Non-site-specific radiolabelling: [18F]Fluoropyridinecarboxaldehyde ([18F]FPCA)
The ease with which pyridine can be fluorinated at both the C2 and C4 positions, attributable
to the presence of the nitrogen ‘electron-sink’, has led to an increasing number of pyridine-
based prosthetic groups [40, 47, 48]. One such example is [18F]FPCA, a water-soluble 18F
prosthetic group developed by Morris et al. [40]. Its radiosynthesis has been fully-automated
using a customised GE Tracerlab FX-FN with [18F]FPCA RCY of 28 ± 2 % (d.c., n = 10)
reported [40]. Morris et al. [40] describe the replaced purification of [18F]FPCA with SPE for
time-saving reasons and to simplify automation and improve reproducibility [40], as was
reported by Speranza et al. [45] for the purification [18F]FBA. The automation of [18F]FPCA
was thereby extended to include the subsequent radiolabelling of an APP.
Non-site-specific radiolabelling: N-Succinimidyl-4-[18F]fluorobenzoate ([18F]SFB)
[18F]SFB, similarly to [18F]FPCA, radiolabels APPs through conjugation with the inherent
nucleophilic sites of the APP. Unlike the other amine-reactive prosthetic groups described,
[18F]SFB has the advantage that it does not require a reducing agent.
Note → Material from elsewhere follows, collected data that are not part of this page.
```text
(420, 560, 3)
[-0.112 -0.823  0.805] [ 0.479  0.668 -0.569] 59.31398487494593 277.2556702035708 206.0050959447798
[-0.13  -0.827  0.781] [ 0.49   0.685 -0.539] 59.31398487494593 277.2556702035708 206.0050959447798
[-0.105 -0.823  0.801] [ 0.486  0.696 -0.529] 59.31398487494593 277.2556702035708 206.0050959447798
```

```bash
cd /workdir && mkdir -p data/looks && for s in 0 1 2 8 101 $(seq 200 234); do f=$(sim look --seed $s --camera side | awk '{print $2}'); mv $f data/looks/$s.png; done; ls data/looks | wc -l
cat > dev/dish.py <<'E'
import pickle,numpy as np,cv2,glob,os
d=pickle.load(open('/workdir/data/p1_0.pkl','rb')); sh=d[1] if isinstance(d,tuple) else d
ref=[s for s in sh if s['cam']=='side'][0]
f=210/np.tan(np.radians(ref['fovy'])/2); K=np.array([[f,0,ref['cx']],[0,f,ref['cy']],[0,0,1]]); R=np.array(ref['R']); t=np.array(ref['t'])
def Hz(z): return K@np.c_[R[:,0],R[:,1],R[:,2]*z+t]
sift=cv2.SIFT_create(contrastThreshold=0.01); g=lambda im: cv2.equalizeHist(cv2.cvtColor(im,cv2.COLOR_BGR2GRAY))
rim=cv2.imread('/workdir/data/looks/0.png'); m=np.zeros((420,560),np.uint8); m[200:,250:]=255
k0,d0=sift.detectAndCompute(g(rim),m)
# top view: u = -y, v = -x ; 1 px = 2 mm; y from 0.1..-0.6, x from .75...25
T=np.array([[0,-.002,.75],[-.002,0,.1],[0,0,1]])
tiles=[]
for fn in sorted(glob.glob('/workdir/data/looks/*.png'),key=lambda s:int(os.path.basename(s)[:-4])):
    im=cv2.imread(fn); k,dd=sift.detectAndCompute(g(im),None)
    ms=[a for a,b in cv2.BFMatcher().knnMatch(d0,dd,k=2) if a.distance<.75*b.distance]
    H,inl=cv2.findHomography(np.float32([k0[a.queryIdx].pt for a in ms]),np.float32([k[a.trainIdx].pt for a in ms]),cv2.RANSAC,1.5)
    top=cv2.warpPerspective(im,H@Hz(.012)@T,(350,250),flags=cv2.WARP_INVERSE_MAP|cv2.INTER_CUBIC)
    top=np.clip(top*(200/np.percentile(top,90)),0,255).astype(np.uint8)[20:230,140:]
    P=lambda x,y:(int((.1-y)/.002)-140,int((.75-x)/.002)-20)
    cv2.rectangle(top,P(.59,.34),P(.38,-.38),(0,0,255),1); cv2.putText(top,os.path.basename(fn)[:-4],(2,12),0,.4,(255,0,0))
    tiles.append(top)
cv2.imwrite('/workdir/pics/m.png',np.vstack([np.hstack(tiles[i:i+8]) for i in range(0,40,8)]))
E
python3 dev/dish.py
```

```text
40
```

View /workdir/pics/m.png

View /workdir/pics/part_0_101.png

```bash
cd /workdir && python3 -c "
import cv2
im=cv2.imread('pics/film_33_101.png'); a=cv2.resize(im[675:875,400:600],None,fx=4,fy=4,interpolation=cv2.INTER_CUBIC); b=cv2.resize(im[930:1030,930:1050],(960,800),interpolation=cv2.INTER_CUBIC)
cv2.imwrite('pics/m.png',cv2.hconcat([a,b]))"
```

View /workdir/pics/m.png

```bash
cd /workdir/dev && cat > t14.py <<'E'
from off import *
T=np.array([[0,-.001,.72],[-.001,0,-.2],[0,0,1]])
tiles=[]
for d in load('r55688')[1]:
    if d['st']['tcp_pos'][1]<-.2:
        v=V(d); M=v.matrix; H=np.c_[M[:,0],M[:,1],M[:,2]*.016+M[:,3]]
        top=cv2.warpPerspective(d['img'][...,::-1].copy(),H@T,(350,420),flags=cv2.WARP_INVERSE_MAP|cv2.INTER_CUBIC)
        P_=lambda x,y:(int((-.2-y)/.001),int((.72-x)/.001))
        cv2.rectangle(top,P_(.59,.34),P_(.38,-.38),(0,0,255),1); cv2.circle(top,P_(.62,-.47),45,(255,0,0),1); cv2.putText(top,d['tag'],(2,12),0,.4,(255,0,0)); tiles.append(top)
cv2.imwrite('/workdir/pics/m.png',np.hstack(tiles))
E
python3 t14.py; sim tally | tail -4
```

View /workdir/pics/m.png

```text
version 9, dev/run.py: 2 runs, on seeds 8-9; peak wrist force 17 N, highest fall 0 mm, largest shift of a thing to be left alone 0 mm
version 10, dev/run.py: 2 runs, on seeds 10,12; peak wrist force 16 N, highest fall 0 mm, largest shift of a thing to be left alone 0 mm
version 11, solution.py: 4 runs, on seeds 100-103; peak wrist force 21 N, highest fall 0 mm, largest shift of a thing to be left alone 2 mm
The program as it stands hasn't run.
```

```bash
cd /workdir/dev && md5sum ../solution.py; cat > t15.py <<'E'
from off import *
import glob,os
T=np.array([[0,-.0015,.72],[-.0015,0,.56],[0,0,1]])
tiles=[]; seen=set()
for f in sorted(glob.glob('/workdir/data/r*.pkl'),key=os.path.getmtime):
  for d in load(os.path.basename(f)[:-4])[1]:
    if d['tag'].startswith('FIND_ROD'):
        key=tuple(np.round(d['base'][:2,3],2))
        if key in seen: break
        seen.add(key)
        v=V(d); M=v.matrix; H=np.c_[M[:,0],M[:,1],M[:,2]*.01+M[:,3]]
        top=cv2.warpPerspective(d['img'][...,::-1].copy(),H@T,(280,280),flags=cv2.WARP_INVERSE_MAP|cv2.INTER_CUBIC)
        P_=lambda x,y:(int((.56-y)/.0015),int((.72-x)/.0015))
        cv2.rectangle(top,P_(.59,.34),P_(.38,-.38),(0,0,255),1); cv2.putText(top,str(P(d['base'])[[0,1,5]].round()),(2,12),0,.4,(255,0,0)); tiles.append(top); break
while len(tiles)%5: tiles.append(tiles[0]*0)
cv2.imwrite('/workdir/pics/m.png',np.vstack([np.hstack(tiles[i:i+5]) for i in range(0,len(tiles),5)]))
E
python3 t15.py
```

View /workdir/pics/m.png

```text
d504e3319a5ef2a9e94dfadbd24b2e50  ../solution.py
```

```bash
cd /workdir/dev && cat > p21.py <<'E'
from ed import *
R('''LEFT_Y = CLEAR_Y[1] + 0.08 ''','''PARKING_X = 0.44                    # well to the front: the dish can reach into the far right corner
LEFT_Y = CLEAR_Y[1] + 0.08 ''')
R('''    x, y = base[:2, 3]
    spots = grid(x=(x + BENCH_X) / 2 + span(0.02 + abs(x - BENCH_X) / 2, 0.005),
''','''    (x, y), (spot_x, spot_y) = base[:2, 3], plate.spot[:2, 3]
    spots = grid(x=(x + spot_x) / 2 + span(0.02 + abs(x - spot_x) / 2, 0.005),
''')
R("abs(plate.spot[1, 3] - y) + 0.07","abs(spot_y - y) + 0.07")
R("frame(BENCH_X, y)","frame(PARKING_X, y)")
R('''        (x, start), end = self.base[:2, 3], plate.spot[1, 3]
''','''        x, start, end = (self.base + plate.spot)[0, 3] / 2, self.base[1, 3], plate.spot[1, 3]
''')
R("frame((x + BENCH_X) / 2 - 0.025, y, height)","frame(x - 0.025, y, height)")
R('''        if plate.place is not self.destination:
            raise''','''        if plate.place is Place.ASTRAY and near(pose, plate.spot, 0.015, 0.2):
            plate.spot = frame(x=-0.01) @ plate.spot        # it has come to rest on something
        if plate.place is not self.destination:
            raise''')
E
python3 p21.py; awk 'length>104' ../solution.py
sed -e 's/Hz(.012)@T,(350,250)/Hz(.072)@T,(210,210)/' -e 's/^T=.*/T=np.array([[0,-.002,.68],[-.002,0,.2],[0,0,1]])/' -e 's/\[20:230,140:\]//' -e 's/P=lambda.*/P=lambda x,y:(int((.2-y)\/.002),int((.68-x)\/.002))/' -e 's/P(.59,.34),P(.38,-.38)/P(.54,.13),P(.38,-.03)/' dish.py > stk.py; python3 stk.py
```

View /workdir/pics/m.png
Alkylation of APPs with
[18F]SFB is commonly carried out between pH 8 and 9 to deprotonate APP amine groups [49].
Automation of [18F]SFB radiosynthesis has been described by Zijlstra et al. [49]; in brief:
[18F]SFB was produced by first synthesising ethyl 4-[18F]fluorobenzoate through fluorination
of a trimethylammonium-precursor [49]. 4-[18F]Fluorobenzoic acid was then produced by
base hydrolysis of the fluorinated ester [49]. In the final step, a succinimide-containing synthon
(O-[N-succinimidyl]-N,N,N,N-tetramethyluronium tetrafluoroborate) (TSTU) was incubated
with 4-[18F]fluorobenzoic acid to yield [18F]SFB in yields of ≤ 35 % (d.c.) and RCP of 98 %
[49].
High RCP values were reported despite having to reuse SPE cartridges owing to limitations
of the automated radiochemistry module [49]. [18F]SFB was used to radiolabel the apoptosis
radiotracer, annexin-V (30 kDa), and RCY of ≤ 20 % (d.c.) were reported [49]. In vitro
experiments using apoptotic cells verified the selectivity of [18F]annexin-V and cell uptake of
the radiotracer was dose dependent in experiments where varying concentrations of
unradiolabelled annexin-V were used, thereby verifying retention of the biological activity of
[18F]annexin-V [49]. Conjugation of [18F]SFB to an APP, such as annexin-V, can be seen in
Figure 4.
Figure 4) Reaction scheme to show APP radiolabelling with [18F]SFB
Non-site-specific radiolabelling: Evaluation of non-site-specific methods
Thus far, this review has described the use of 18F prosthetic groups to radiolabel APPs via a
non-site-specific pathway. Apana et al. [38] sought to establish the preferential site of non-site-
specific radiolabelling and their results indicated that the singly-substituted labelled APP,
also the major product, was N-terminally labelled suggesting this as the preferred site and the
likely site of [18F]FBA radiolabelling [38]. This was a useful undertaking in order to understand
the impact of labelling on the interaction of the APP with its binding site.
Table 2 summarises the radiosyntheses of the 18F-prosthetic groups discussed above. The
literature shows widespread use of [18F]FBA and [18F]SFB: they are well-established methods
and can achieve attractive RCY (≤ 90% d.c.) [45]. The commercial availability of the
[18F]FBA precursor augments its popularity and the additional advantage of not having to use
a reducing agents adds to the appeal of [18F]SFB. The popularity of the [18F]FBA and
[18F]SFB prosthetic reagents is reflected in the commercial availability of bespoke
molecularly imprinted polymer (MIP) SPE for their purification following nucleophilic
aromatic substitution of ammonium-containing precursors [40, 50].
Process automation has been reported for all the above prosthetic groups with radiosyntheses
not exceeding 45 minutes. This conforms to the generally held view that radiotracer
synthesis, purification, formulation and analysis should not exceed two half-lives of the PET
radionuclide [1]. The automated radiosynthesis of all prosthetic groups uses SPE purification
[40, 45], with the exception of [18F]fluoroacetaldehyde which uniquely uses distillation
purification [39, 41, 42]. There are, however, significant challenges and considerations to process
automation. Losses in yield are reported [39], as are considerations relating to the component
materials of imposed by automated radiosynthesisers: limitations in the number of
compatible valves and ports that are available can place restrictions on process automation
[49]. Additionally, the use of radiochemistry synthesisers can increase the exposure of 18F to
stable fluoride owing to the multiple reactors and tubing used to transfer a radiolabelling
reaction mixture in a multi-step radiosynthesis [38, 46].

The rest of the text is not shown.